Кайсаров мельком посмотрел на свои руки, как бы невзначай провел ладонью по лицу – кристаллы эти… они же должны как-то ощущаться? Ладонь утерла холодный, несмотря на жару, пот.
Спал он этой ночью прескверно. Барахтался в мокрых от пота простынях, тонул в духоте комнаты, где воздух из открытого окна не давал облегчения, лишь доносил отзвуки грозы с горизонта. И снились Кайсарову вовсе не кристаллы, прорастающие сквозь человеческую плоть, – нет, мучили его давние, с детства, кошмары.
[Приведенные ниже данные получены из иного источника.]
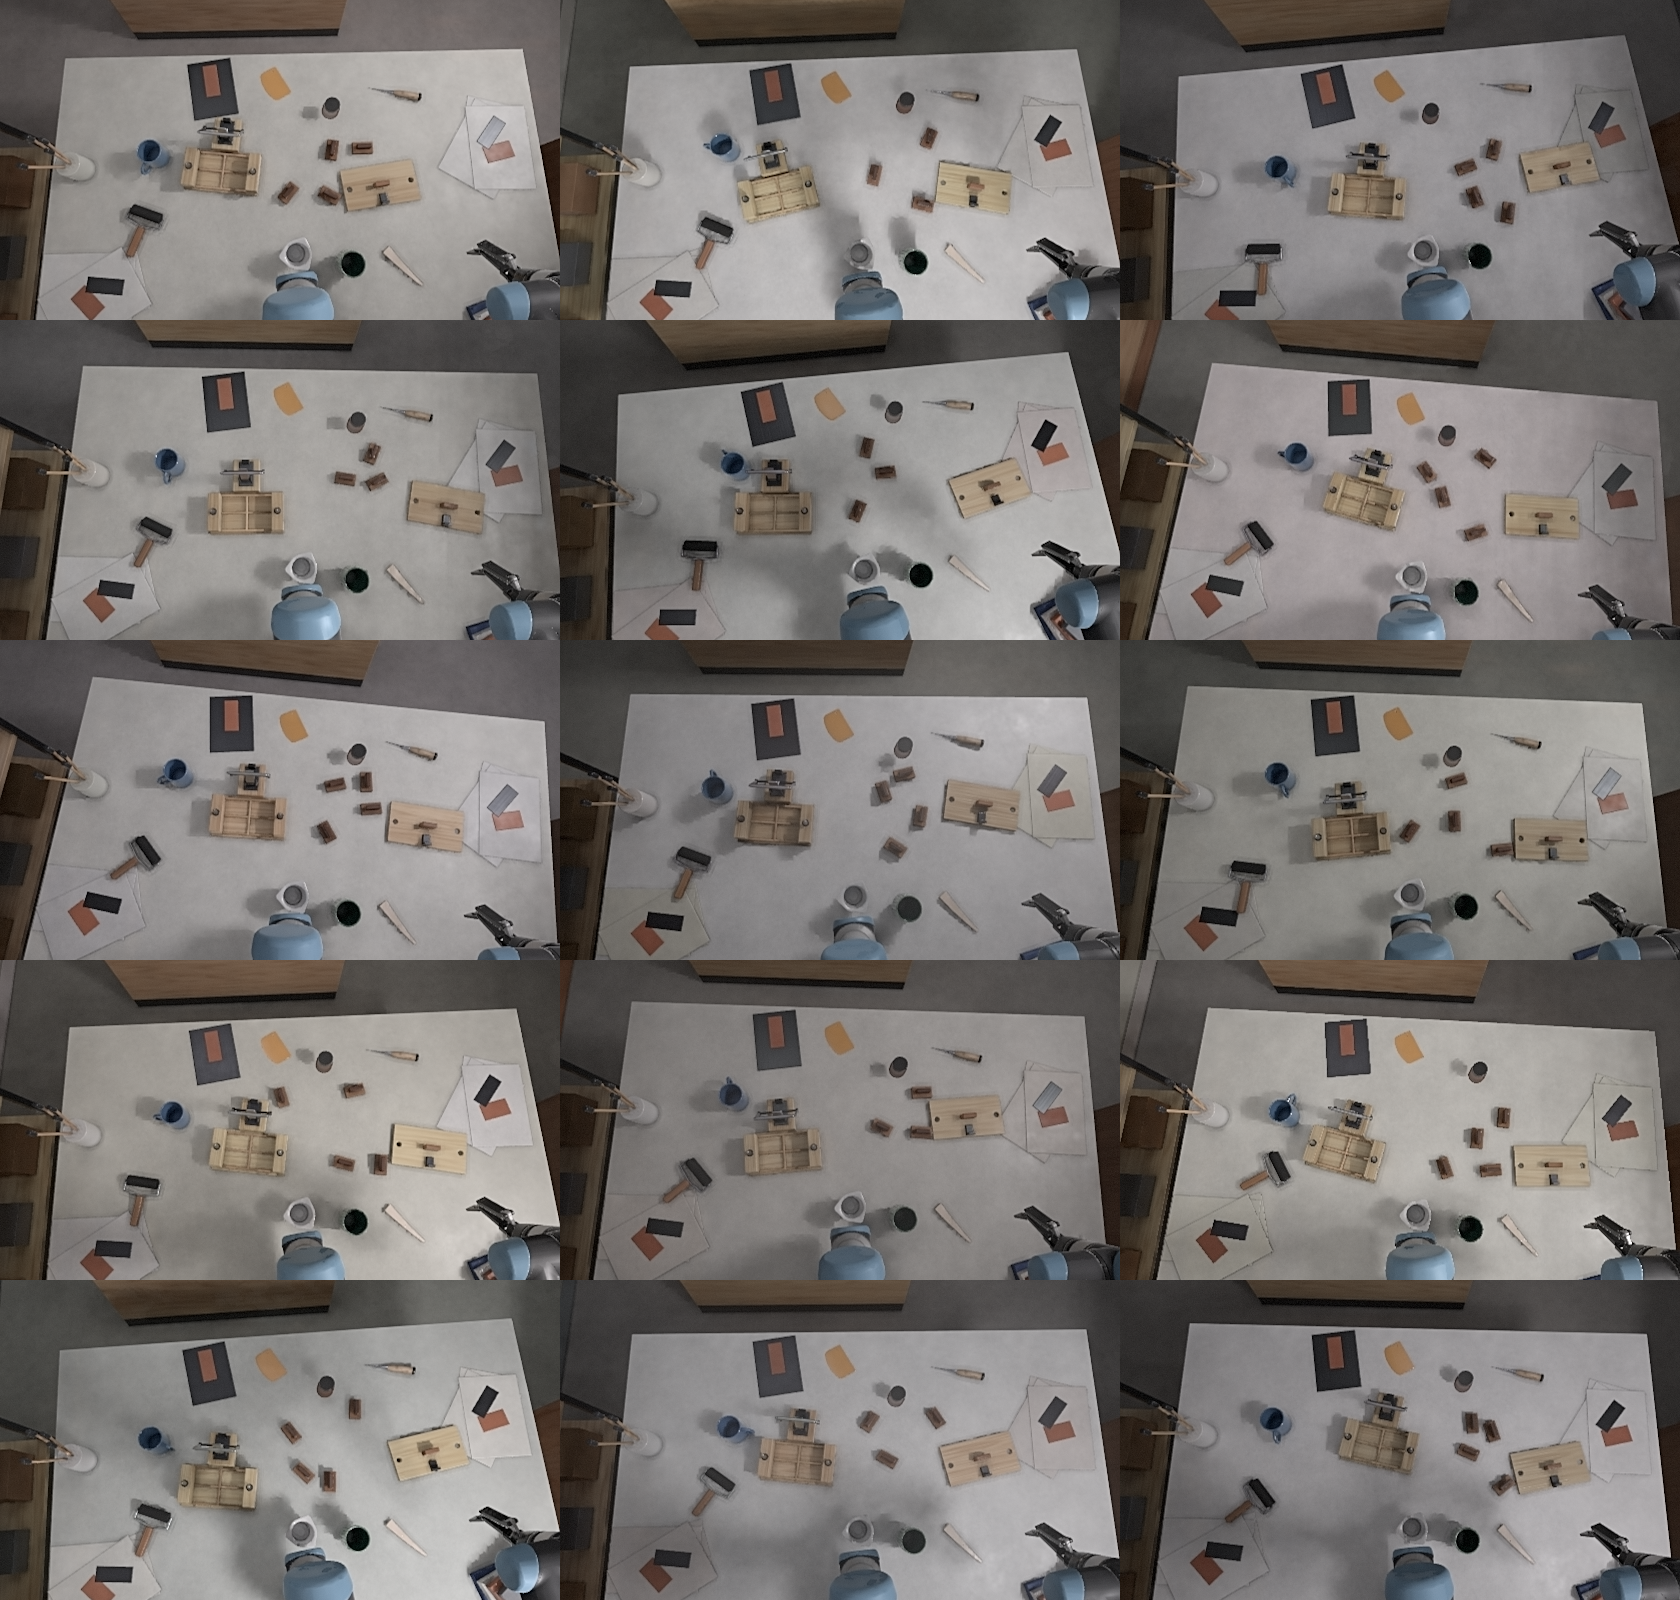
Вот его отец, мелкий самарский помещик: игрок, пьяница, дебошир. Вот мать, сирота, бесприданница. Моложе мужа лет на пятнадцать, она тосковала по лучшей участи, в отчаянии прятала деньги, прятала водку, и однажды муж крепко ее, беременную, за это избил. Кайсарову тогда было шесть лет – тихий впечатлительный мальчик, темные волосы пышной шапкой, темные грустные глаза. Он обожал красавицу-мать и не любил вечно воняющего кислятиной отца. А тот замахивается на мать раз, другой, таскает за волосы, швыряет об угол комода. Мать падает на колени, охает, не может подняться, и под ней ширится алая лужа, пятная светлый подол летнего платья. Кайсаров рядом, ошарашенно смотрит, его так никто и не увел, даже когда пришел доктор, просто всем было не до него, может, просто не заметили ребенка, стоящего за дверью. Столько крови, и ужасный багровый шматок, будто выпавшая внутренность, – недоношенный мертвый младенец. Мать после того едва оправилась, и не до конца – всякая беременность для нее теперь заканчивалась выкидышем, и всякий раз Кайсаров становился тому свидетелем. У матери в придачу сделалось что-то с головой, всех мужчин на свете она считала повинными в своих бедах, даже любимого сына. «Вот, гляди, что с нами мужчины-то творят!» И мать совала ему под нос окровавленную тряпку. Каждый выкидыш она переживала тяжело, каждый раз Кайсаров обмирал от ужаса, что мать может вовсе не подняться, так и умрет, истекая кровью из тех загадочных, пугающих женских недр, откуда на землю приходят все люди. Кайсаров ненавидел отца, который по-прежнему регулярно захаживал к матери в спальню, и ненавидел себя за то, что ничего не мог со всем этим поделать. Страх точил и точил его, как вода камень, и в отрочество он вышел с нерушимым убеждением, что мужское прикосновение непременно несет женщине боль и, возможно, смерть – к тому времени как раз умерла первыми родами его девятнадцатилетняя старшая сестра. Женщина и сама, по натуре своей, – боль и неразрывно связанная с жизнью смерть, расходный материал природы.
К такому нельзя было прикасаться. Такое нельзя было желать.